Con il secondo motivo, il ricorrente riteneva nulla la sentenza impugnata, in quanto la Corte aveva omesso l’esame del fatto, decisivo e oggetto di discussione tra le parti, relativo allo svolgimento, in grado di appello, di un nuovo procedimento di mediazione disposto su ordine del giudice stesso.
La Suprema Corte, nella decisione in esame, ha ritenuto fondati i primi due motivi riguardanti entrambi il tema della simmetria tra istanza di mediazione e domanda giudiziale; richiamando altre pronunce simili (si veda, ex plurimis, Cass. 23072/2022), le SS. UU. hanno chiarito che in tema di mediazione obbligatoria, laddove il convenuto proponga l’eccezione di improcedibilità per mancato espletamento della mediazione e il giudice ritenga che non andasse esperita, la nullità può (e deve) essere fatta valere mediante appello.

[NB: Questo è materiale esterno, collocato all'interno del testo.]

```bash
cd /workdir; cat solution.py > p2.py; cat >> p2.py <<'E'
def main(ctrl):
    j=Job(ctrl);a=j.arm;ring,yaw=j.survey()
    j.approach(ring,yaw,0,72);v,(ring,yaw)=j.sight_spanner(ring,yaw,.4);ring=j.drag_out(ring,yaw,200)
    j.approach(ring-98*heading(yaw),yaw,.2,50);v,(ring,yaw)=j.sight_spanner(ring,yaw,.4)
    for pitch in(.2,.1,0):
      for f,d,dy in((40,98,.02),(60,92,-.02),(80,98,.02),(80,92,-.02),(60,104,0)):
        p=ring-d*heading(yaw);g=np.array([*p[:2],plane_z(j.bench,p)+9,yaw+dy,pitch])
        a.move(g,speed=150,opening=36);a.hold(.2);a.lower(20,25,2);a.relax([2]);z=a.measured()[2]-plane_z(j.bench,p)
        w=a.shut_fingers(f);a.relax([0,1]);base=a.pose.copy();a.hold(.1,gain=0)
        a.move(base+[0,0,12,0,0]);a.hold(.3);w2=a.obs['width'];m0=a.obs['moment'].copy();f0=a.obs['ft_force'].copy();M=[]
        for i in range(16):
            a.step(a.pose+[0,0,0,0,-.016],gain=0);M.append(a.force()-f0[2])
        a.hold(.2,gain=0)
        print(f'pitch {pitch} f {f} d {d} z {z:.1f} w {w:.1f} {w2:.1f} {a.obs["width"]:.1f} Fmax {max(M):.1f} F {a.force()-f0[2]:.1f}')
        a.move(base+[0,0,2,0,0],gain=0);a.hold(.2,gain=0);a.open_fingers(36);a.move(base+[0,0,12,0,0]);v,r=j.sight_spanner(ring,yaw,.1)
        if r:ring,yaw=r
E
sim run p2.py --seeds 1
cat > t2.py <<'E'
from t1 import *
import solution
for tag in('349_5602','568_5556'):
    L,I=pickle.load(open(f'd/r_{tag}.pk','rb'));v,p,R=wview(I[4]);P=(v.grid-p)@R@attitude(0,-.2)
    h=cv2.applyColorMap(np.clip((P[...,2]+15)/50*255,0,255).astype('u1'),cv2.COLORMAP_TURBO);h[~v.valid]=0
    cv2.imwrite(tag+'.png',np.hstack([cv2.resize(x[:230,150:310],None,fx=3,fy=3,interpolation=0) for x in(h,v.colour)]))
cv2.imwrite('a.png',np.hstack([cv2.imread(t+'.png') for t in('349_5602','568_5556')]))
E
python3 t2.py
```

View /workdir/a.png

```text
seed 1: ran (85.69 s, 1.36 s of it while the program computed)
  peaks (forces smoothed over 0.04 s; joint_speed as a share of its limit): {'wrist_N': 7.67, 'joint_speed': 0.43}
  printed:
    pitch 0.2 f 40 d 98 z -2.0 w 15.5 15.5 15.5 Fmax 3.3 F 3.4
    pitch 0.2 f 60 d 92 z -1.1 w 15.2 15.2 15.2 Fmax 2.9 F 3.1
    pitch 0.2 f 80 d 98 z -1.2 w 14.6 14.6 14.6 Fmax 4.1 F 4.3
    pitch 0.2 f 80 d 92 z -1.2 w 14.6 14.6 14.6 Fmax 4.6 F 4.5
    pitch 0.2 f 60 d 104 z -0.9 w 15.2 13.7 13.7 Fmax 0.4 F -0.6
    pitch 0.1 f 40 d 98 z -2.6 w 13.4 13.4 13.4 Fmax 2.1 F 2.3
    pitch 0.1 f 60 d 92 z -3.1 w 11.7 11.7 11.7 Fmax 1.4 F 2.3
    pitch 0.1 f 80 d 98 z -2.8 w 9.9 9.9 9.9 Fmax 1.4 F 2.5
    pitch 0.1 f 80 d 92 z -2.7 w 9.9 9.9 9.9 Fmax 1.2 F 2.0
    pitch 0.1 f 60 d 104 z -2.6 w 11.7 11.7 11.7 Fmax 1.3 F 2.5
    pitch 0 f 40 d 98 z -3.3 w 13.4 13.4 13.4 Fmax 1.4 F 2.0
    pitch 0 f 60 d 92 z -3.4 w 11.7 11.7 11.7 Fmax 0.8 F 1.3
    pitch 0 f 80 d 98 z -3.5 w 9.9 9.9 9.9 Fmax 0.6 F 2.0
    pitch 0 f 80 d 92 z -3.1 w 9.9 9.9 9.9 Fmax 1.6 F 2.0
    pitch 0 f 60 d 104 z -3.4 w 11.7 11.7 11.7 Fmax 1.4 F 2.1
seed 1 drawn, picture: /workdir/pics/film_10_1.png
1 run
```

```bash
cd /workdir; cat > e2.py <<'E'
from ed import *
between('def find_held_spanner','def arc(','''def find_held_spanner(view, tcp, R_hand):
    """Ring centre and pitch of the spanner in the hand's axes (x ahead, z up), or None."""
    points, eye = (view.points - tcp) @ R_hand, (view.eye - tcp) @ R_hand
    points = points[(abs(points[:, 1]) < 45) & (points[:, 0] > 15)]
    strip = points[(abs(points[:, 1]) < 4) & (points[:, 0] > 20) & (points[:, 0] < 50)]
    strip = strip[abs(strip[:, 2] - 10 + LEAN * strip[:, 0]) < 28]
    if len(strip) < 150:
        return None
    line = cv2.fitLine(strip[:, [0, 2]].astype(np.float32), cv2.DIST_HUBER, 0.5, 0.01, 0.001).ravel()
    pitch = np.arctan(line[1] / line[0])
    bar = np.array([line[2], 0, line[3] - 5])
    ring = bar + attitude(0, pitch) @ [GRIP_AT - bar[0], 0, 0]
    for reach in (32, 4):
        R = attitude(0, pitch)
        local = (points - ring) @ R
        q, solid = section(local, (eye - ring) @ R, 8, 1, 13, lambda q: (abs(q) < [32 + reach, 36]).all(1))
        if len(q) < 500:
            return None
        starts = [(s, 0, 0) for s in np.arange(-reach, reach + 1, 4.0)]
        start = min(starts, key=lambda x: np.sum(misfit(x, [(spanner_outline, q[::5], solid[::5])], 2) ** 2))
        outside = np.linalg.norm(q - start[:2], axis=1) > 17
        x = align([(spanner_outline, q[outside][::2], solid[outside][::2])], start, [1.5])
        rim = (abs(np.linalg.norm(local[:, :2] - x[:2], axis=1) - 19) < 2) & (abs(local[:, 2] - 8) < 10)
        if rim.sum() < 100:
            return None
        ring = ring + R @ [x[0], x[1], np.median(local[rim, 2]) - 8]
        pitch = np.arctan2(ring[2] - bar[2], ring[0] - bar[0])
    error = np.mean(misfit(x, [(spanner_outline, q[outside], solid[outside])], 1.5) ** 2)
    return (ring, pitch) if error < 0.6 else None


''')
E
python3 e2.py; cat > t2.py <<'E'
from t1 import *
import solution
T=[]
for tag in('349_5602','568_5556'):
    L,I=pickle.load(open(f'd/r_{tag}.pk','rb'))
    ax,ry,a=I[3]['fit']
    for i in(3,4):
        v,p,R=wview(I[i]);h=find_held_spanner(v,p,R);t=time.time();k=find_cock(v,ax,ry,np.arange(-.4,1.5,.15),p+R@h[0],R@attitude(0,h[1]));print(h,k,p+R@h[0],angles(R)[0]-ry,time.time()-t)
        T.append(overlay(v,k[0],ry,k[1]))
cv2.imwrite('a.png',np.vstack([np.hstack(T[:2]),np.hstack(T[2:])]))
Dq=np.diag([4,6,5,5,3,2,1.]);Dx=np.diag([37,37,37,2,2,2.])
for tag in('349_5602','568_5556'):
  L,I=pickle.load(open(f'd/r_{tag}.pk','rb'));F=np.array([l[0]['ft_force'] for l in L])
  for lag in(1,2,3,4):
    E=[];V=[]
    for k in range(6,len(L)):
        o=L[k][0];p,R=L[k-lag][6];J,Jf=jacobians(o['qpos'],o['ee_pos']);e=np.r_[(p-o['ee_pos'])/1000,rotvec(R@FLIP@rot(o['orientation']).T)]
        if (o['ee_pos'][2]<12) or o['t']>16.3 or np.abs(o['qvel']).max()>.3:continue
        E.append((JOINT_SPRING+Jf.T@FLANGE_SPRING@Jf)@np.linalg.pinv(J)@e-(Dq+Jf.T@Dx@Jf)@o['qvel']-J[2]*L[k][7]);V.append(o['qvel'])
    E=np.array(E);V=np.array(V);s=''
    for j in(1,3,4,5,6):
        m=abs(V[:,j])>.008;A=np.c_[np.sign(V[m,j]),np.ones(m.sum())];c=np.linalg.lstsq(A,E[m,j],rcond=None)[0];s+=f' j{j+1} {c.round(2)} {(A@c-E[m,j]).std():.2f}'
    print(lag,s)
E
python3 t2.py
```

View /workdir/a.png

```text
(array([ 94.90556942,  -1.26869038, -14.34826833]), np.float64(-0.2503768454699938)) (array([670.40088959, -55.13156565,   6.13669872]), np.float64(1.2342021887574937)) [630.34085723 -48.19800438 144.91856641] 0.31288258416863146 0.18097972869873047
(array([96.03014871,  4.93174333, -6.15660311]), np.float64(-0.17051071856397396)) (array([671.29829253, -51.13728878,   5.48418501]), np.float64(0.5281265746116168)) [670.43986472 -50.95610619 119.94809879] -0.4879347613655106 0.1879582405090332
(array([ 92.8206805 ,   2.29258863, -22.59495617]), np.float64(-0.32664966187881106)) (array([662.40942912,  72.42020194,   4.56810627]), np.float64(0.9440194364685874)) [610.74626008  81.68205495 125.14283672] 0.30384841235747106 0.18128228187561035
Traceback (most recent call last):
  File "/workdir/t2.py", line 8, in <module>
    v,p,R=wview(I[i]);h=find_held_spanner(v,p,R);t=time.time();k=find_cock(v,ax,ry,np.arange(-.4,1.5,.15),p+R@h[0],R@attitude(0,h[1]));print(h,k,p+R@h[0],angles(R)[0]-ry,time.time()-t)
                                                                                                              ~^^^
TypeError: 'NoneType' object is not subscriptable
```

In questo caso, il giudice d’appello è tenuto ad assegnare alle parti un nuovo termine per esperire il tentativo a pena di dichiarazione di improcedibilità della domanda.
La Corte distrettuale ha invitato le parti a tentare la mediazione che, a quel punto della lite, non poteva che riguardare l’intero oggetto del processo, ovvero la complessiva domanda risarcitoria come formulata.
La Suprema Corte argomenta successivamente sul tema della finalità della mediazione, che è strettamente legata all’economicità processuale, nel senso che deve evitare il proliferare di cause perseguendo uno scopo deflattivo. L’art. 5 del d.lgs. 28/2010 elenca le materie con obbligo di mediazione proprio per evitare l’introduzione della lite ed assicurare una maggior rapidità del processo. L’istituto della mediazione, infatti, non può e non deve essere utilizzato in modo disfunzionale rispetto alle predette finalità, né essere trasformato in una ragione di intralcio al buon funzionamento della giustizia.
In ultima analisi, dal momento che il giudice d’appello aveva correttamente invitato le parti ad esperire un nuovo tentativo di conciliazione, a maggior ragione avrebbe dovuto considerare come rientrante nella domanda risarcitoria anche gli articoli di stampa successivi; invece, la Corte ha erroneamente escluso della propria valutazione i fatti successivi denunciati, configurando un maggior danno al giudice diffamato. Il ricorso è stato pertanto accolto e la sentenza cassata con rinvio alla Corte d’Appello di Brescia, in diversa composizione, per un nuovo esame.